Already implemented in C bootstrapclone_with_unquote() handles user-defined quote blocks.

macro double(x) do
  quote do
    unquote(x) + unquote(x)
  end
end

$double(21)  # expands to: 21 + 21

Gap: Same as Level 1 — self-hosted expansion needs to support user macros.

Level 3: Procedural Macros (Future)

Compile a macro as a separate program that receives AST as input and produces AST as output. Similar to Rust proc-macros.

# Hypothetical syntax
proc_macro derive_debug(item) do
  # Full Quartz code runs at compile time
  # Access AST via intrinsics
  var struct_name = ast_name(item)
  var fields = ast_fields(item)
  # Generate debug impl
  ...
end

Decision: Defer. Levels 1-2 cover the immediate use cases. Level 3 requires a separate compilation step and AST serialization protocol.

Error Propagation

Macro expansion errors must report both the call site and the macro body:

error[QZ0501]: Macro expansion error
  --> main.qz:10:5
     |
  10 |   $log(42, "extra")
     |   ^^^^^^^^^^^^^^^^^ too many arguments (expected 1, got 2)
     |
  note: macro defined here
  --> lib.qz:2:1
     |
   2 | macro log(msg) do
     | ^^^^^^^^^^^^^^^^

Current state: The C bootstrap tracks call_line/call_col through expansion. Errors from typechecking expanded code report the expansion site (call line), not the macro body line. This is acceptable for Level 1-2.

Hygiene

Current mechanism (already implemented):

  1. HygieneContext per expansion tracks all renamed bindings
  2. let x = ... inside macro body becomes let __x_42 = ... (gensym)
  3. Identifier references to renamed bindings are also renamed
  4. unquote(x) preserves the user’s original names (no rename)

Rules:

  • Macro-introduced names are isolated (cannot leak into caller scope)
  • User-provided expressions (via unquote) keep their original names
  • Nested macro calls get independent gensym counters

Limitation: No var hygiene — macros that introduce mutable bindings visible to the caller require explicit naming (convention: __macro_result).

Examples

Assert with message

macro assert(cond, msg) do
  quote do
    if unquote(cond) == 0
      panic(unquote(msg))
    end
  end
end

Timing

macro timed(body) do
  quote do
    var __start = clock_gettime_ns()
    unquote(body)
    var __elapsed = clock_gettime_ns() - __start
    eputs("elapsed: " + int_to_str(__elapsed) + "ns")
  end
end

Variadic debug

macro debug_all(vals...) do
  quote do
    for v in unquote(vals)
      eputs(int_to_str(v))
    end
  end
end

Implementation Plan for TS.21

Phase A: Enable User Macros in C Bootstrap (already works)

The C bootstrap already supports user-defined macros. Verify with a test:

macro double(x) do
  quote do
    unquote(x) + unquote(x)
  end
end

def main(): Int
  print_int($double(21))
  return 0
end

Phase B: Enable User Macros in Self-Hosted Compiler

  1. macro_expand.qz: Add user macro collection (walk program, register NODE_MACRO_DEF)
  2. macro_expand.qz: Add user macro expansion (when NODE_MACRO_CALL name matches a user macro, expand it)
  3. String template expansion: parse "${param}" patterns, substitute argument ASTs
  4. Quote/unquote expansion: clone body AST, replace NODE_UNQUOTE with argument ASTs

Phase C: Tests

  • User string template macro: define + invoke
  • User quote/unquote macro: define + invoke
  • Hygiene: macro bindings don’t leak
  • Variadic: param... with multiple args
  • Nested macros: macro calling another macro
  • Error: wrong argument count
  • Error: undefined macro
  • Cross-module: macro defined in imported file (requires resolver integration)
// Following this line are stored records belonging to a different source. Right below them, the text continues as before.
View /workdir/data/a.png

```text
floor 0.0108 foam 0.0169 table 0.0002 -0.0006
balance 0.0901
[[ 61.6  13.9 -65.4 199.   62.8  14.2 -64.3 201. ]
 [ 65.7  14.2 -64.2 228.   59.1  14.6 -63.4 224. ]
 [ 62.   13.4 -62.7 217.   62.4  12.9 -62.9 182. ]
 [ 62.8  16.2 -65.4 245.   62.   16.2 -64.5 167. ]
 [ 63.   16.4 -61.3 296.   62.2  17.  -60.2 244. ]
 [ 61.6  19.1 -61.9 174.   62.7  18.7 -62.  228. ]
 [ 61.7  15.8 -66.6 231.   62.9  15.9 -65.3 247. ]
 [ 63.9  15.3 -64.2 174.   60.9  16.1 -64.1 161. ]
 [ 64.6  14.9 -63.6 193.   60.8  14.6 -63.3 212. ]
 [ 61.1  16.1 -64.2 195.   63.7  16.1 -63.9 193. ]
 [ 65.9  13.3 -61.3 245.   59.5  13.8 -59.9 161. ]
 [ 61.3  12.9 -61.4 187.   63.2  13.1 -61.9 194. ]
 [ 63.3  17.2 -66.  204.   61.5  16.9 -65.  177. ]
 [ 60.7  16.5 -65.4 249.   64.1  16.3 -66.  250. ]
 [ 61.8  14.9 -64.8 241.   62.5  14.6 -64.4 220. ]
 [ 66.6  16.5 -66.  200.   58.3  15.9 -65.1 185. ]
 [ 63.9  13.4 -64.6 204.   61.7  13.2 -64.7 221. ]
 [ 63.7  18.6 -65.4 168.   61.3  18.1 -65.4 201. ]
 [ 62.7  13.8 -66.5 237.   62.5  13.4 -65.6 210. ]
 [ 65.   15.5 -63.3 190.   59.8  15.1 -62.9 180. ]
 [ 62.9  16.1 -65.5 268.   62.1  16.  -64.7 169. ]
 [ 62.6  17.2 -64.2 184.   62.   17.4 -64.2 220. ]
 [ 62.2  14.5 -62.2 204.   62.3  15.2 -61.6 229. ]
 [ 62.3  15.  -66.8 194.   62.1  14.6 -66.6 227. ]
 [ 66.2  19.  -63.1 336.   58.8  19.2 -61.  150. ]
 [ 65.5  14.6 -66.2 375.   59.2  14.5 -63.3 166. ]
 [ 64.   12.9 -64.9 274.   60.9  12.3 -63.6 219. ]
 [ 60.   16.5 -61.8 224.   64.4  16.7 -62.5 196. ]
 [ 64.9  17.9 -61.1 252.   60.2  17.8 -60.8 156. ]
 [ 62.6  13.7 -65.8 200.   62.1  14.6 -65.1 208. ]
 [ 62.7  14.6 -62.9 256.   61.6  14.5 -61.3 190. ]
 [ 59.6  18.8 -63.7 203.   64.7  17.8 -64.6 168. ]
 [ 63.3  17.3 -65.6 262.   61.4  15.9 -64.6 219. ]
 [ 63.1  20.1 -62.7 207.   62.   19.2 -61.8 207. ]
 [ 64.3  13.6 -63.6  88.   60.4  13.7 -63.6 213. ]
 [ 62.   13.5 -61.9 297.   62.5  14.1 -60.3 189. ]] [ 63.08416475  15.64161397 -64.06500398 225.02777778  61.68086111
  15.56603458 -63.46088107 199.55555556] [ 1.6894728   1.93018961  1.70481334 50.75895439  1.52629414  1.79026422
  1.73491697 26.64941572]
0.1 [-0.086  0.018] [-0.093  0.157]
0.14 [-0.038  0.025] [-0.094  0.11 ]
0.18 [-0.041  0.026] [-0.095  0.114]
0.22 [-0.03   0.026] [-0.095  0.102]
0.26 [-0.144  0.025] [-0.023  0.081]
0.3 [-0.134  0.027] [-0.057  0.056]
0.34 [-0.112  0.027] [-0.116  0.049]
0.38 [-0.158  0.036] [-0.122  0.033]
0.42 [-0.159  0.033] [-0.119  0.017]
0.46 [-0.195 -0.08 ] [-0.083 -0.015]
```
Phase D: Cross-Module Macros (Optional)

Currently macros are module-local. To support import lib bringing in macros:

  1. Resolver must merge macro definitions alongside function/type definitions
  2. Or: macros expanded per-module before resolution (simpler, already the case)

Decision: Keep macros module-local for now. Users can work around this by defining macros in each file or using a shared header pattern.

Constraints

  • Max 256 macros per compilation
  • Max 64 parameters per macro
  • Max expansion depth: 64 (infinite recursion guard)
  • String template buffer: 4KB
  • No macro definition inside function bodies (top-level only)
  • No $ prefix collision detection (user responsibility)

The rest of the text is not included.